In 2010, Nebraska became the first state to pass a 20-week ban on abortion, but it certainly wasn’t the last. The law was soon emulated by several other states, including Idaho, Indiana, and Alabama. The real goal of those who pushed to codify the arbitrary 20-week mark as some sort of bright line—based on bogus science pushed by anti-abortion activists, who claimed a fetus could feel pain at that gestational age—was clear at the time and even more obvious now: It was meant, as one anti-abortion lobbyist put it, to “push the envelope” when it came to Roe v. Wade’s stance on viability.
These bans were unconstitutional and cruel—yet they were framed by their proponents as a reasonable, moderate compromise, seemingly supported by polls indicating a majority of Americans supported 20-week bans. (These polls are determined in no small part by their wording and framing. To quote the activist and writer Jenny Brown, one might of course get a different answer to these surveys if people were asked, “Do you think someone should be forced to carry and bear a baby against her will once she is 20 weeks pregnant?”)
As the Supreme Court, dominated by conservative, anti-abortion justices, is poised to hear oral arguments on Mississippi’s unconstitutional 15-week ban, a chorus of voices has emerged to say that banning abortions after three months is acceptable. But we should nip this foolish logic in the bud. A 15-week ban is not reasonable or moderate or a compromise worth swallowing, however reluctantly. Like any other ban at any point in someone’s pregnancy, we should recognize it for what it is—an assertion of the state’s power in determining when and how we’re made to have children, not a medical or moral middle ground.

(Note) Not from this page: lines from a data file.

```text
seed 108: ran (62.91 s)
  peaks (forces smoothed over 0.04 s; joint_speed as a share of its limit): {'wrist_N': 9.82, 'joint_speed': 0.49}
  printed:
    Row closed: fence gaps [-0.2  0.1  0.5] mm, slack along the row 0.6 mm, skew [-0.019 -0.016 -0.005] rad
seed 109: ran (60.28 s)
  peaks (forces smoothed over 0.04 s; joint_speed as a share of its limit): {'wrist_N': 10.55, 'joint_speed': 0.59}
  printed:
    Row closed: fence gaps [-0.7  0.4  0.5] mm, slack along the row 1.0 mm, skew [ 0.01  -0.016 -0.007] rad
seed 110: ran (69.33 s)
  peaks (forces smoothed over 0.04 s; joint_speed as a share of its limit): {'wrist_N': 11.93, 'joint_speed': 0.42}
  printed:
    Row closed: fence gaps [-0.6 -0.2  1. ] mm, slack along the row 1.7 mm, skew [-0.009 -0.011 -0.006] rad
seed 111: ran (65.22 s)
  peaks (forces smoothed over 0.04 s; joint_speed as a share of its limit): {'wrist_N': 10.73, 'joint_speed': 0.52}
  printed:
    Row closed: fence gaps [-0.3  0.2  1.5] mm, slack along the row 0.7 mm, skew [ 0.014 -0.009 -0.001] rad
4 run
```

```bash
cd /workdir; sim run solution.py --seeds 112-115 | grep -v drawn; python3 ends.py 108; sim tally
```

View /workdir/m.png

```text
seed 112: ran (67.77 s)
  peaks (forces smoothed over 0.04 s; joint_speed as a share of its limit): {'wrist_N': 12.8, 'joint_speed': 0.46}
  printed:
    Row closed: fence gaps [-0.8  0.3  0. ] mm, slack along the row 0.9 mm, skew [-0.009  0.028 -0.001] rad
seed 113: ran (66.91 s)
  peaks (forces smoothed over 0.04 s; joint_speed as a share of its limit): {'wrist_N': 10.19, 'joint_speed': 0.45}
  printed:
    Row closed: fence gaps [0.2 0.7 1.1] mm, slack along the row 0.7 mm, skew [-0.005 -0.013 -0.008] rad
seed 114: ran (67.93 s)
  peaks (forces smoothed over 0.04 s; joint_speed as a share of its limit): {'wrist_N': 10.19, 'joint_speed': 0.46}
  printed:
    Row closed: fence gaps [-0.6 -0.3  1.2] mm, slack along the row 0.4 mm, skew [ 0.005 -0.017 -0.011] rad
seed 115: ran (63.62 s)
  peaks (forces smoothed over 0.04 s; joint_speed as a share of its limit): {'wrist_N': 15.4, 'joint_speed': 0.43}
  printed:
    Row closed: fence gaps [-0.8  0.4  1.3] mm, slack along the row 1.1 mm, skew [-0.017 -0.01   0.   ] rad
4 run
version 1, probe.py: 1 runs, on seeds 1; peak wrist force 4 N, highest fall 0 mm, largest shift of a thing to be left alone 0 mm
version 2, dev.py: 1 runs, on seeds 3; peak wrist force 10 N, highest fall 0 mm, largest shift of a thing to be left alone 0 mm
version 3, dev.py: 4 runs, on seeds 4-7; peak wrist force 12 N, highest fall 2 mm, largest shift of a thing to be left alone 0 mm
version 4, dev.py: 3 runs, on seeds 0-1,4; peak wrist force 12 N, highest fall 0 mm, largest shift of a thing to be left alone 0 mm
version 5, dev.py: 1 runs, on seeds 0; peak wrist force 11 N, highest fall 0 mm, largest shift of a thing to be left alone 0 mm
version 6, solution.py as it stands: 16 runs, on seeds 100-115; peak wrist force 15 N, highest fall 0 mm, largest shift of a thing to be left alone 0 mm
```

Last month, Jon A. Shields, a self-described “conservative professor” at Claremont McKenna College, made the unconvincing case for a “liberal compromise on abortion” in the pages of The New York Times. Writing that “common moral intuitions about abortion” have “quietly moderated” what he called a “liberal civil war,” Shields pointed to the fact that about half of all abortion clinics only offer the procedure up to 15 weeks. This he interpreted as proof that even abortion providers “choose to restrict the scope of this expansive right.” What Shields neglected to mention were the actual reasons many clinics and providers are forced to limit the abortions they provide—laws passed by Republican legislatures that have targeted clinics’ ability to operate. As two researchers noted in 2009, “These regulations cause physicians to change their clinical practices or reduce the maximum gestational age at which they perform abortions to avoid legal risks.” Jackson Women’s Health Organization, the Mississippi abortion provider at the heart of the Supreme Court case, is a prime example of how restrictions have whittled down the abortions they are able to offer. When it opened in 1995, the clinic provided abortions up to 24 weeks; today, that limit has been reduced by two months, due to a law that requires later abortions to be done at a hospital or a clinic that has met the standards of an ambulatory surgical facility, a medically unnecessary restriction meant only to curtail abortion provision.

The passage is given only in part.